Tahun Ini, Tak Ada Pasar Kuliner di Pekan Budaya Tionghoa Yogyakarta

Pasar kuliner akan diganti dengan workshop memasak

Yogyakarta, IDN Times - Salah satu kekhasan perayaan Tahun Baru Imlek di Yogyakarta adalah gelaran tahunan Pekan Budaya Tionghoa Yogyakarta (PBTY). Tahun ini sudah berusia 16 tahun.

Semestinya perhelatan PBTY 2021 ini meriah seperti tahun-tahun sebelumnya. Namun pandemi COVID-19 membuat acara untuk merayakan Imlek ini terpaksa dihelat dalam kemasan yang berbeda. Tak ada pasar kuliner yang jadi ikon setiap tahun.

“Sesuai kondisi ya. Kami menggelar secara virtual,” kata Humas PBTY 2021, Gutama Fantoni saat dihubungi IDN Times, 6 Februari 2021.

Meski virtual, PBTY tetap akan dilaksanakan selama tujuh hari. Tepatnya sejak 20-26 Februari 2021. Lantas seperti apa sajian PBTY 2021 ala virtual nanti?

Baca Juga: 10 Potret Suasana Jelang Perayaan Imlek di Kongco Dwipayana Denpasar

1. Ada workshop memasak Chinese food dan talkshow dengan budayawan

Tahun Ini, Tak Ada Pasar Kuliner di Pekan Budaya Tionghoa YogyakartaPertunjukan drama di panggung utama Pekan Budaya Tionghoa Yogyakarta 2020 - IDN Times/Rijalu Ahimsa

Saat dikonfirmasi, panitia masih menyusun acara yang akan ditampilkan secara virtual.

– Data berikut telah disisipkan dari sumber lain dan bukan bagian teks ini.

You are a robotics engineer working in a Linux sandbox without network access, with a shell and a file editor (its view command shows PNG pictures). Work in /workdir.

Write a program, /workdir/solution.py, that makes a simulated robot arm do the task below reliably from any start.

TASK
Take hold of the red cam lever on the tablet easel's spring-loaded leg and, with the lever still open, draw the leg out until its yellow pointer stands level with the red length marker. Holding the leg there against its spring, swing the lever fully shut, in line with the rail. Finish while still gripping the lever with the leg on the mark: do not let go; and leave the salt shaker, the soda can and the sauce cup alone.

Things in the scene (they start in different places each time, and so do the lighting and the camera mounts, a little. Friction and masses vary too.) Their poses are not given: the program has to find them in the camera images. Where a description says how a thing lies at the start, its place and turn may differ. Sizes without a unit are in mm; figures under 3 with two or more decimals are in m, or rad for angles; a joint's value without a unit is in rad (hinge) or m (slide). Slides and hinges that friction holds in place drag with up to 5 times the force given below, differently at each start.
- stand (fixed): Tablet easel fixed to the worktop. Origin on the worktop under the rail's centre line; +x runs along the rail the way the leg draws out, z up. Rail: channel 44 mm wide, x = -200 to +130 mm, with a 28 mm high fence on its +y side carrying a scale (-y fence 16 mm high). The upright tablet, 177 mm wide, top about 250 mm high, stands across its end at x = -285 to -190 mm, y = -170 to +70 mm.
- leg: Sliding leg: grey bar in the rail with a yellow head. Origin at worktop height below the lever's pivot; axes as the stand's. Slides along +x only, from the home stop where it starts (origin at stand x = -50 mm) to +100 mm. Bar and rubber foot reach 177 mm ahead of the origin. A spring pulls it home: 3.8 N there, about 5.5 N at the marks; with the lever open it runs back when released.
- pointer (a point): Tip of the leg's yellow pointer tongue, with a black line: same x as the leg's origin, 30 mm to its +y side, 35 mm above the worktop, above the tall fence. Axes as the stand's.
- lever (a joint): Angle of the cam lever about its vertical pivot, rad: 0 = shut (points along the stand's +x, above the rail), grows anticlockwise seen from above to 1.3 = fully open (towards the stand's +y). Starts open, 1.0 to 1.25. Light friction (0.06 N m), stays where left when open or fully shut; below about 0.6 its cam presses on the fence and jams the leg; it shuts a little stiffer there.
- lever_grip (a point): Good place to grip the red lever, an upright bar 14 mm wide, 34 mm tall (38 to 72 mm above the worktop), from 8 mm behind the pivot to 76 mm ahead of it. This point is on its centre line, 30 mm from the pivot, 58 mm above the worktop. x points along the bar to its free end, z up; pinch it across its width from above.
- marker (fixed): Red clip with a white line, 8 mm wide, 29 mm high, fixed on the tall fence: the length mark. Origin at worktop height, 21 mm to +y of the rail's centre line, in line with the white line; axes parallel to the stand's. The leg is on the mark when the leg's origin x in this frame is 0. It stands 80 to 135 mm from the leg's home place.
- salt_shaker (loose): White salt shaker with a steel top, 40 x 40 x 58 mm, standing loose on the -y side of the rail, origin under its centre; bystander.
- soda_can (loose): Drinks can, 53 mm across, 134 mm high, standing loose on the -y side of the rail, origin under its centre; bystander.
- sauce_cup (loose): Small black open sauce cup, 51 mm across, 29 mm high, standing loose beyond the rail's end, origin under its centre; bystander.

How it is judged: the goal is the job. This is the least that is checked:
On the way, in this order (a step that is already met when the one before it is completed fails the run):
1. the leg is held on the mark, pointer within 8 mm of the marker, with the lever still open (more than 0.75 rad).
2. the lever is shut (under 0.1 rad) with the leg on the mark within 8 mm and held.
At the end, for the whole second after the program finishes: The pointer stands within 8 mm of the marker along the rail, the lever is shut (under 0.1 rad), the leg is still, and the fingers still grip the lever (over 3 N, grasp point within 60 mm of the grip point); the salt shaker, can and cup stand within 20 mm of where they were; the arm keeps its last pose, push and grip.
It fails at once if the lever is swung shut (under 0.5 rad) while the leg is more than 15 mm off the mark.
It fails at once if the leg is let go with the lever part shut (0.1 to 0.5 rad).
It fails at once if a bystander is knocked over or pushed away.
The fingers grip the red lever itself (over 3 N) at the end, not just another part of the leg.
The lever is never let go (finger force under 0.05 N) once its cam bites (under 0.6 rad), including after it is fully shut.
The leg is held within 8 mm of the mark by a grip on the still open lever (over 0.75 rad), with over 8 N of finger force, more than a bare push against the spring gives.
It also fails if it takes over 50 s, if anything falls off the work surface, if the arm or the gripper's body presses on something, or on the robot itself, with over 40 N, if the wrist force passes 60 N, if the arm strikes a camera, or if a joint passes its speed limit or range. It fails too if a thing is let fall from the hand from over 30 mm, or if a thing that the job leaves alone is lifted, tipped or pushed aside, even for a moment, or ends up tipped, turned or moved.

“Bikin acara virtual itu lebih susah,” kata Gutama. Lantaran harus menyesuaikan antara waktu dengan orang-orang yang akan dilibatkan untuk mengisi acara.

Rencananya, acara yang ditampilkan secara virtual meliputi workshop dan talkshow. Workshop menampilkan tentang bagaimana cara membuat mi atau pun aneka masakan Tionghoa (Chinese food) lainnya. Sedangkan talkshow akan menampilkan sejumlah budayawan dan seniman sebagai narasumber.

Beberapa narasumber yang telah menyatakan kesediaan untuk mengisi acara antara lain Hudayana dari Benteng Jakarta serta penari dan koreografer, Didik Nini Thowok.

Pementasan wayang Potehi secara virtual pun terancam ditiadakan. Lantaran dalang yang biasa diundang di PBTY telah meninggal dunia.

“Sementara kami belum mengenal penerusnya,” aku Gutama.

2. Tak ada pasar kuliner tahun ini

Tahun Ini, Tak Ada Pasar Kuliner di Pekan Budaya Tionghoa YogyakartaAneka sajian kuliner di Pekan Budaya Tionghoa Yogyakarta 2020 - IDN Times/Rijalu Ahimsa

Salah satu yang jadi incaran pengunjung ketika berkunjung ke PBTY adalah pasar kuliner. Ini semacam pasar tiban yang hanya ada selama PBTY berlangsung. Aneka sajian makanan khas Tionghoa disajikan. Masyarakat yang berminat bisa membeli di sana. Bisa makan di sana sembari berkunjung dari stan ke stan atau pun menonton pertunjukan seni yang disajikan. Bisa juga dibungkus untuk dibawa pulang.

Menurut catatan Gutama, ketika PBTY 2020 berlangsung lalu ada sekitar 500 tenant. Separuhnya diisi lapak-lapak makanan.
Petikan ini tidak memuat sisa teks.